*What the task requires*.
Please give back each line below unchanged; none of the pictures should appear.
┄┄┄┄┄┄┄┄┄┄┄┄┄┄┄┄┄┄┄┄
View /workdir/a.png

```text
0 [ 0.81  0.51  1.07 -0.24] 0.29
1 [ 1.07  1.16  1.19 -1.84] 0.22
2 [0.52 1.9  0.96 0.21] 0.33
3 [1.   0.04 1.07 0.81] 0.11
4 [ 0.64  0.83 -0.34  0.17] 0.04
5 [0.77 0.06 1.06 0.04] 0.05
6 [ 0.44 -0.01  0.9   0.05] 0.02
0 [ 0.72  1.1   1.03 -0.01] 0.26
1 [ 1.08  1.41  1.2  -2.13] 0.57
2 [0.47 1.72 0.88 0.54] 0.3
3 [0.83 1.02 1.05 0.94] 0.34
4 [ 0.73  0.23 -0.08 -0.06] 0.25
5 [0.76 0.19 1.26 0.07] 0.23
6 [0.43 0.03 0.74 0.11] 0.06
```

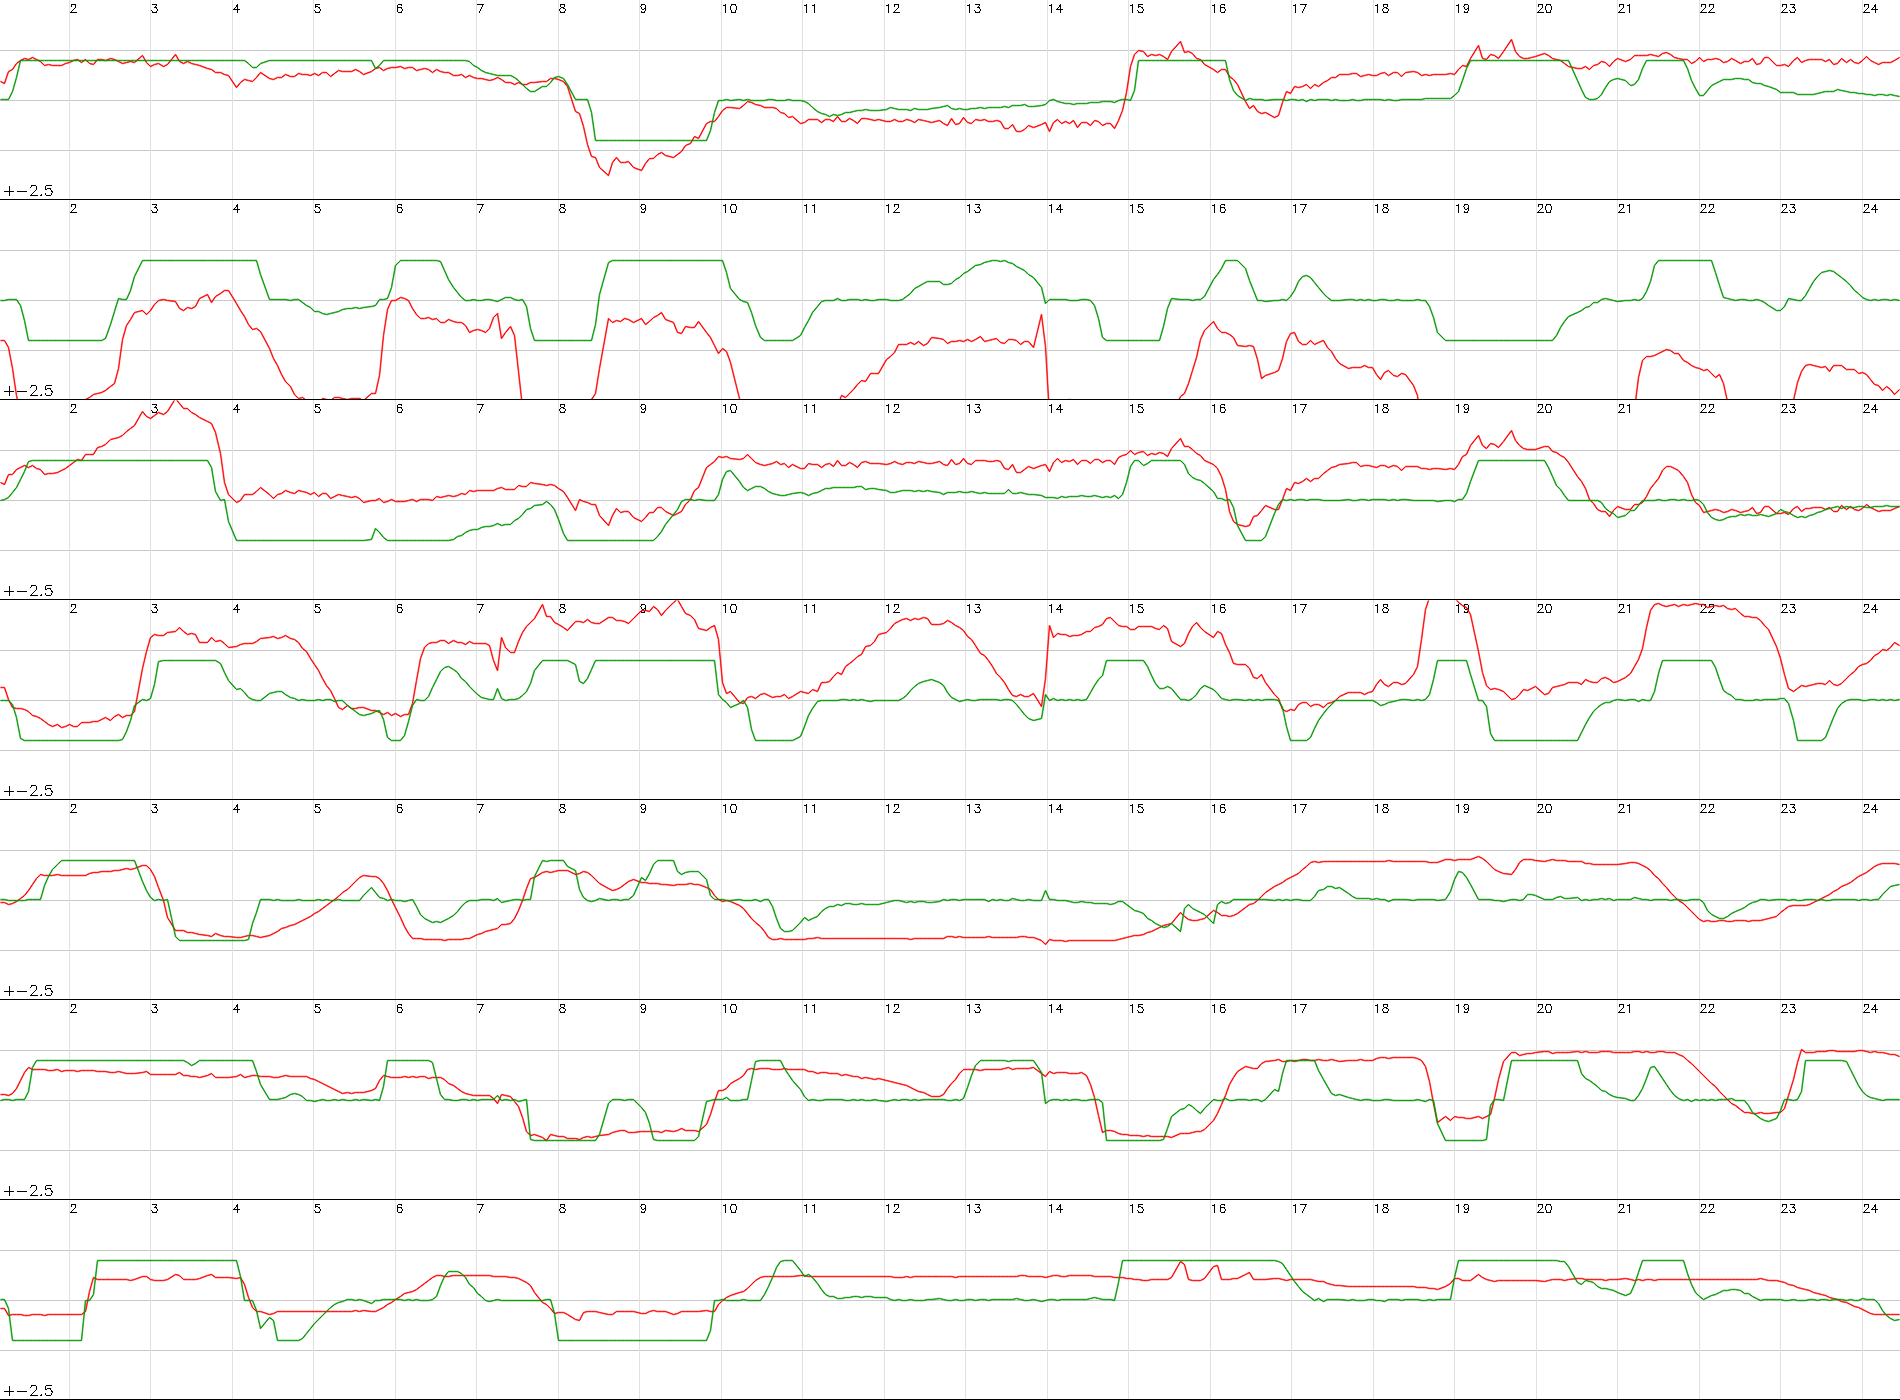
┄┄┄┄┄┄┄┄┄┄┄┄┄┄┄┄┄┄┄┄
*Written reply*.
View /workdir/a.png

```text
0 [ 0.81  0.51  1.07 -0.24] 0.29
1 [ 1.07  1.16  1.19 -1.84] 0.22
2 [0.52 1.9  0.96 0.21] 0.33
3 [1.   0.04 1.07 0.81] 0.11
4 [ 0.64  0.83 -0.34  0.17] 0.04
5 [0.77 0.06 1.06 0.04] 0.05
6 [ 0.44 -0.01  0.9   0.05] 0.02
0 [ 0.72  1.1   1.03 -0.01] 0.26
1 [ 1.08  1.41  1.2  -2.13] 0.57
2 [0.47 1.72 0.88 0.54] 0.3
3 [0.83 1.02 1.05 0.94] 0.34
4 [ 0.73  0.23 -0.08 -0.06] 0.25
5 [0.76 0.19 1.26 0.07] 0.23
6 [0.43 0.03 0.74 0.11] 0.06
```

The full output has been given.